In 2000, DJ Kool used "It Takes Two" as a basis for his song of the same name, featuring Fatman Scoop. His version charted at number 12 on the US Billboard Hot Rap Singles chart that July. Fatman Scoop later recorded his own version of DJ Kool's take, retitling it "It Takes Scoop", which features the Crooklyn Clan. It was released as the follow-up to "Be Faithful", which topped the UK singles chart in October 2003 and charted worldwide. Fatman Scoop wrote the track with Giotto Bini and Andrea Rizzo, and it was produced by the Crooklyn Clan.

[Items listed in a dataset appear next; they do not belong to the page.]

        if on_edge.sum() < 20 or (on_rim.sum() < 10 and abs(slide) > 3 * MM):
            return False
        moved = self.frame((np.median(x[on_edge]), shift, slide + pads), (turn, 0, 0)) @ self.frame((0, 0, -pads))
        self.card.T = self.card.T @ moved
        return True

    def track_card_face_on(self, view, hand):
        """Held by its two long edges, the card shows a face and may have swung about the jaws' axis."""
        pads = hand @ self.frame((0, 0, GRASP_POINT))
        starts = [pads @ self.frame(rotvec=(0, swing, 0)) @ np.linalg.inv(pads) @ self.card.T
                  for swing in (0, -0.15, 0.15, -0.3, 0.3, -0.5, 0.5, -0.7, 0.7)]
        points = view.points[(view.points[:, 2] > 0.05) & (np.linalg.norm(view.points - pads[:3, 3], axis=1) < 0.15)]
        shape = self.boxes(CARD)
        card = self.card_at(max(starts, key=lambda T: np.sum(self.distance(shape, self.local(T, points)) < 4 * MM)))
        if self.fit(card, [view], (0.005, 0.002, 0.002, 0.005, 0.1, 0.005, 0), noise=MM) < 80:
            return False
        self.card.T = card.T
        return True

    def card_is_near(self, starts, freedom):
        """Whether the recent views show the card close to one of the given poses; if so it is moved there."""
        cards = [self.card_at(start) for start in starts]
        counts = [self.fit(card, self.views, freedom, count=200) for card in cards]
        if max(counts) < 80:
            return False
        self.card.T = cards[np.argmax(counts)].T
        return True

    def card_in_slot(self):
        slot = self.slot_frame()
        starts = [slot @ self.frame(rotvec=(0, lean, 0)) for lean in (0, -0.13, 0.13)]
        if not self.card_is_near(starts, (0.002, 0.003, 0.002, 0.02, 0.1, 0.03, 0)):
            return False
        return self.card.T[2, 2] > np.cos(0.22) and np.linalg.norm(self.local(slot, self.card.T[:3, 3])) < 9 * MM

Along with the original "Think (About It)" sample, "It Takes Scoop" contains elements from "Treat 'Em Right" and "Caught Up" by Chubb Rock and "White Lines (Don't Don't Do It)" by Melle Mel. Released as a single on February 9, 2004, the song reached number nine on the UK singles chart and became a top-40 hit in Australia, Ireland, Italy, and Switzerland.

===Track listings===
US CD single
1. "It Takes Two" (radio edit)
2. "It Takes Two" (extended mix)
3. "It Takes Two" (original live mix)
4. "Area Code"
5. "Bonus Beats"

US 12-inch single
A. "It Takes Two" (Crooklyn Clan mix)
B. "It Takes Two" (Crooklyn Clan edit)

UK and Australian CD single
1. "It Takes Scoop" (album version) – 4:19
2. "It Takes Scoop" (radio edit) – 2:50
3. "It Takes Scoop" (video CD-ROM)

UK 12-inch single and European CD single
A. "It Takes Scoop" (radio edit) – 2:50
B. "It Takes Scoop" (album version) – 4:19

===Charts===

====Weekly charts====
"It Takes Two"

| Chart (2000) | Peak position |
|---|---|
| US Hot R&B/Hip-Hop Songs (Billboard) | 85 |
| US Hot Rap Songs (Billboard) | 12 |

"It Takes Scoop"

| Chart (2004) | Peak position |
|---|---|
| Australia (ARIA) | 23 |
| Australian Urban (ARIA) | 7 |
| Belgium (Ultratop 50 Flanders) | 44 |
| Belgium (Ultratip Bubbling Under Wallonia) | 11 |
| Ireland (IRMA) | 15 |
| Italy (FIMI) | 39 |
| Scottish Singles Sales (Official Charts) | 15 |
| Switzerland (Schweizer Hitparade) | 33 |
| UK Singles (Official Charts) | 9 |
| UK Hip Hop/R&B (Official Charts) | 3 |

====Year-end charts====

| Chart (2004) | Position |
|---|---|
| UK Singles (OCC) | 189 |

===Release history===

| Region | Date | Format(s) | Label(s) | Ref. |
| United Kingdom | February 9, 2004 | 12-inch vinyl; CD; cassette; | Def Jam; AV8; |  |
| Australia | April 5, 2004 | CD |  |

==In popular culture==
- The song was used in the films Love & Basketball (2000), Hey Arnold! The Movie (2002), The Proposal (2009), Iron Man 2 (2010), Focus (2015), Sisters (2015), The Disaster Artist (2017), Bumblebee (2018), Spies in Disguise (2019), and The Venture Bros.: Radiant Is the Blood of the Baboon Heart (2023). The Think break drum break was also used in the opening sequence of the unlicensed NES multicart video game compilation Action 52 (1992). The song was also featured on one of the radio stations in the action-adventure game Grand Theft Auto: San Andreas (2004). In 2018 (aired in 2019) Rob Base himself performed the song on Jersey Shore Family Vacation at Mike "The Situation" Sorrentino and his wife's wedding.